Approximation and Convergence Properties of Generative Adversarial Learning
Shuang Liu, Olivier Bousquet, Kamalika Chaudhuri
TL;DR
This paper investigates how discriminator restriction and objective-function choice affect GANs' ability to approximate a target distribution. It introduces the notion of adversarial divergences to unify various GAN objectives and distinguishes strict adversarial divergences, which ensure unique minimizers. It proves that restricting discriminators yields generalized moment matching with the target and that neural-network discriminators preserve this property; it also shows that convergence in a strict adversarial divergence implies weak convergence to the target, with Wasserstein distance exemplifying the weakest such divergence.

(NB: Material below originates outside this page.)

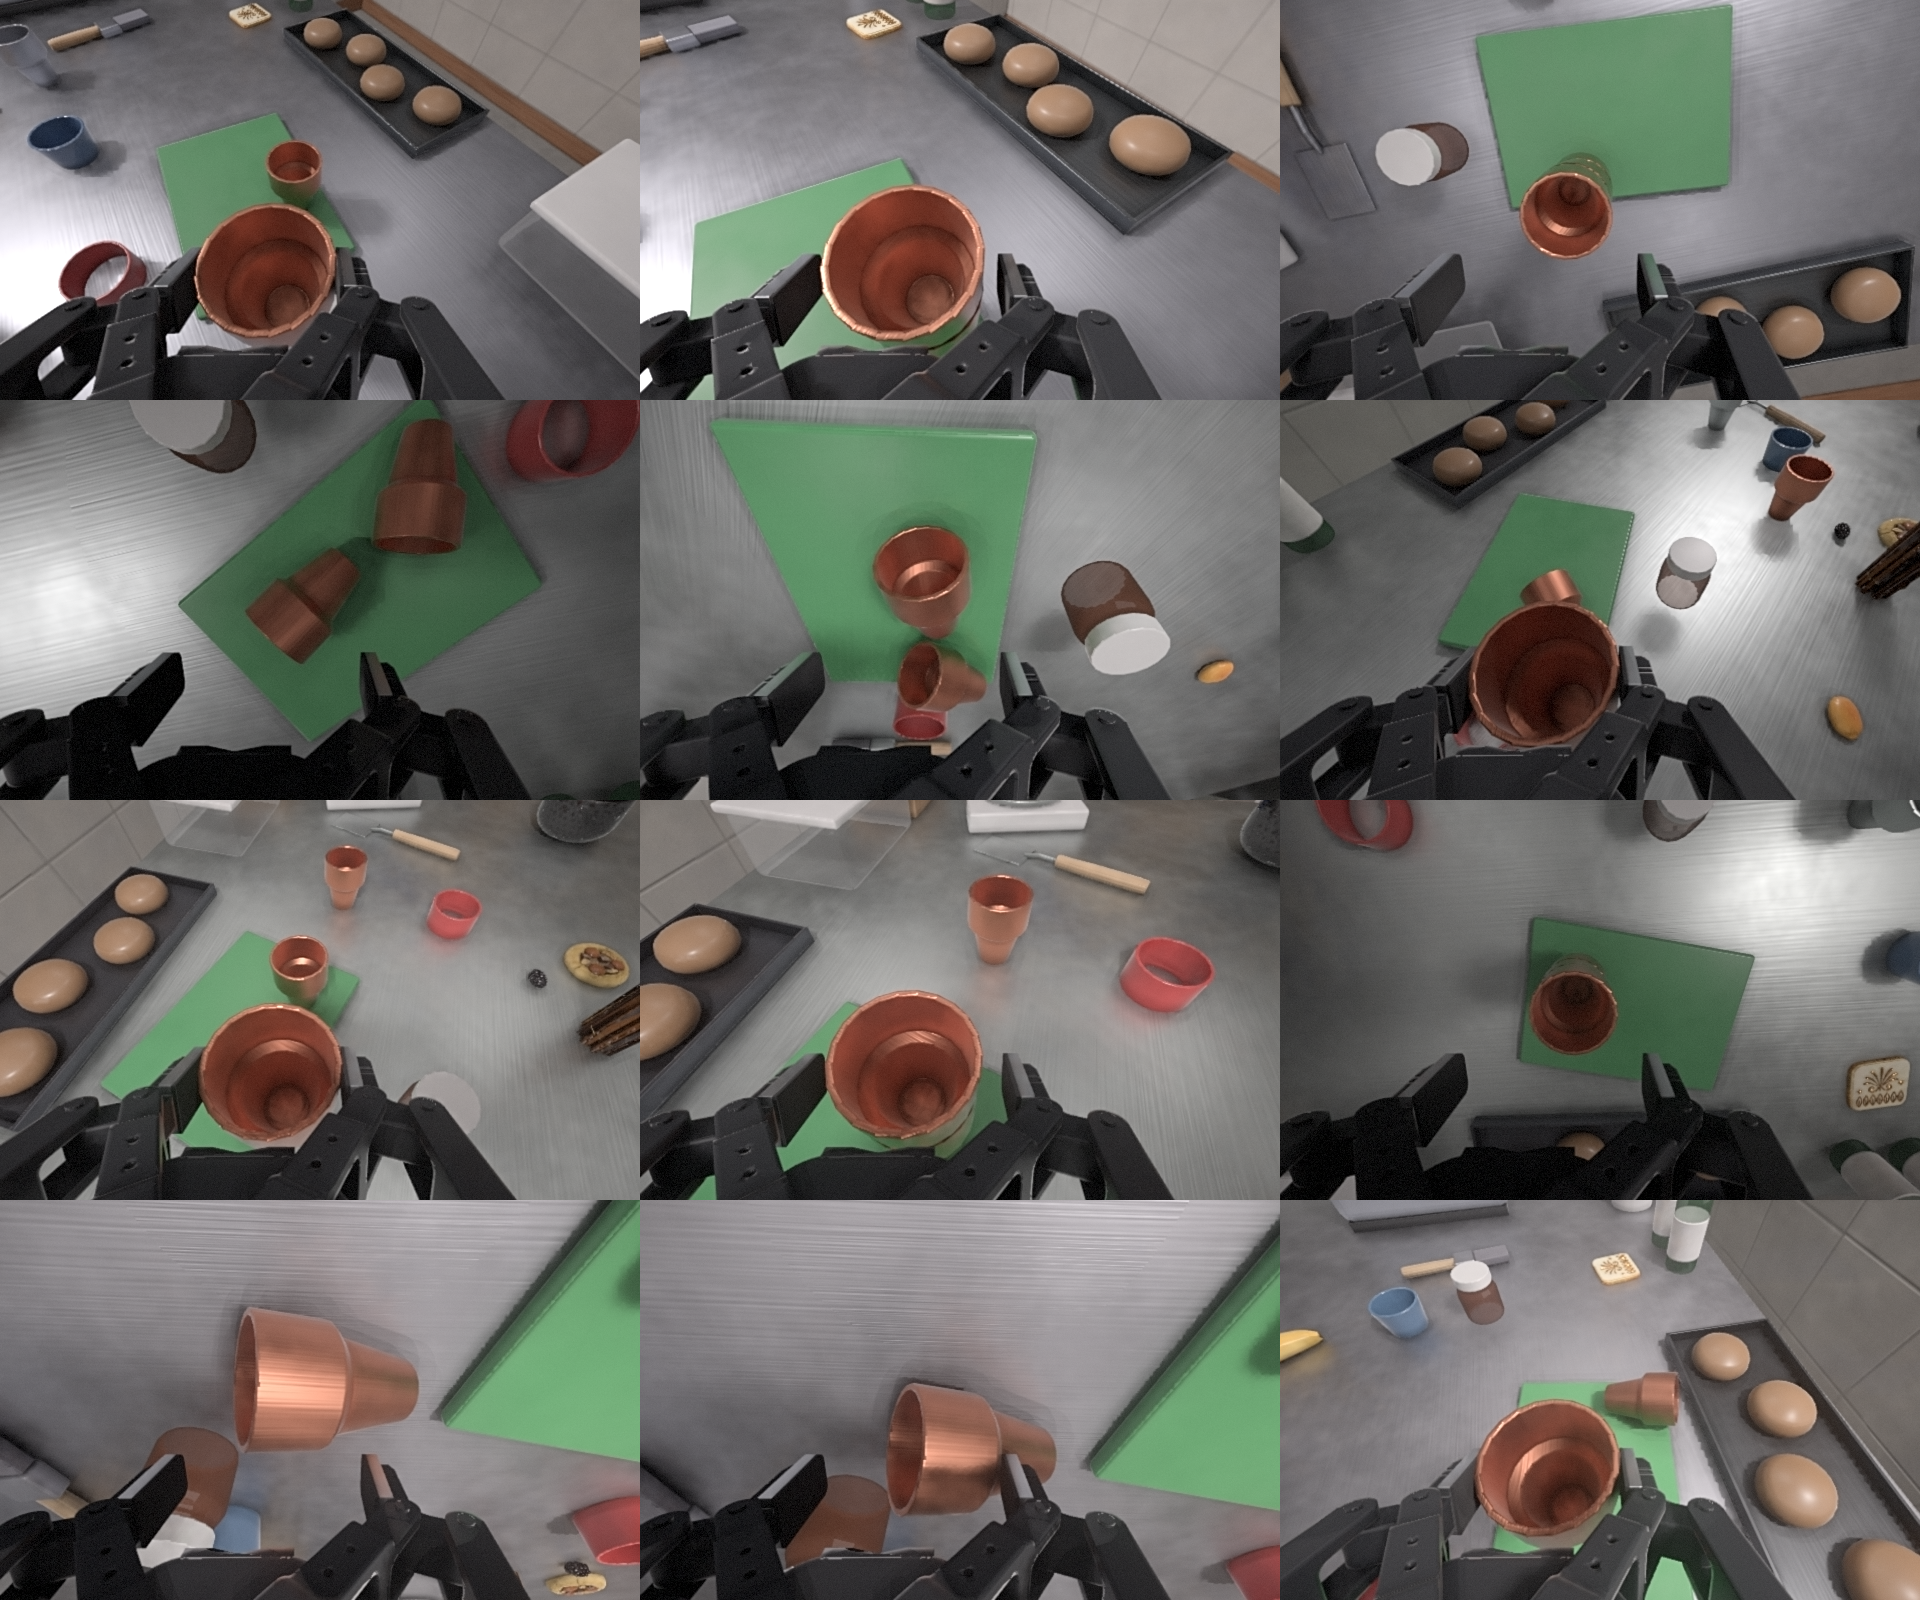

The results provide a broad, principled framework connecting multiple GAN variants and clarifying the convergence behavior under different divergences.
Abstract
Generative adversarial networks (GAN) approximate a target data distribution by jointly optimizing an objective function through a "two-player game" between a generator and a discriminator. Despite their empirical success, however, two very basic questions on how well they can approximate the target distribution remain unanswered. First, it is not known how restricting the discriminator family affects the approximation quality. Second, while a number of different objective functions have been proposed, we do not understand when convergence to the global minima of the objective function leads to convergence to the target distribution under various notions of distributional convergence. In this paper, we address these questions in a broad and unified setting by defining a notion of adversarial divergences that includes a number of recently proposed objective functions. We show that if the objective function is an adversarial divergence with some additional conditions, then using a restricted discriminator family has a moment-matching effect. Additionally, we show that for objective functions that are strict adversarial divergences, convergence in the objective function implies weak convergence, thus generalizing previous results.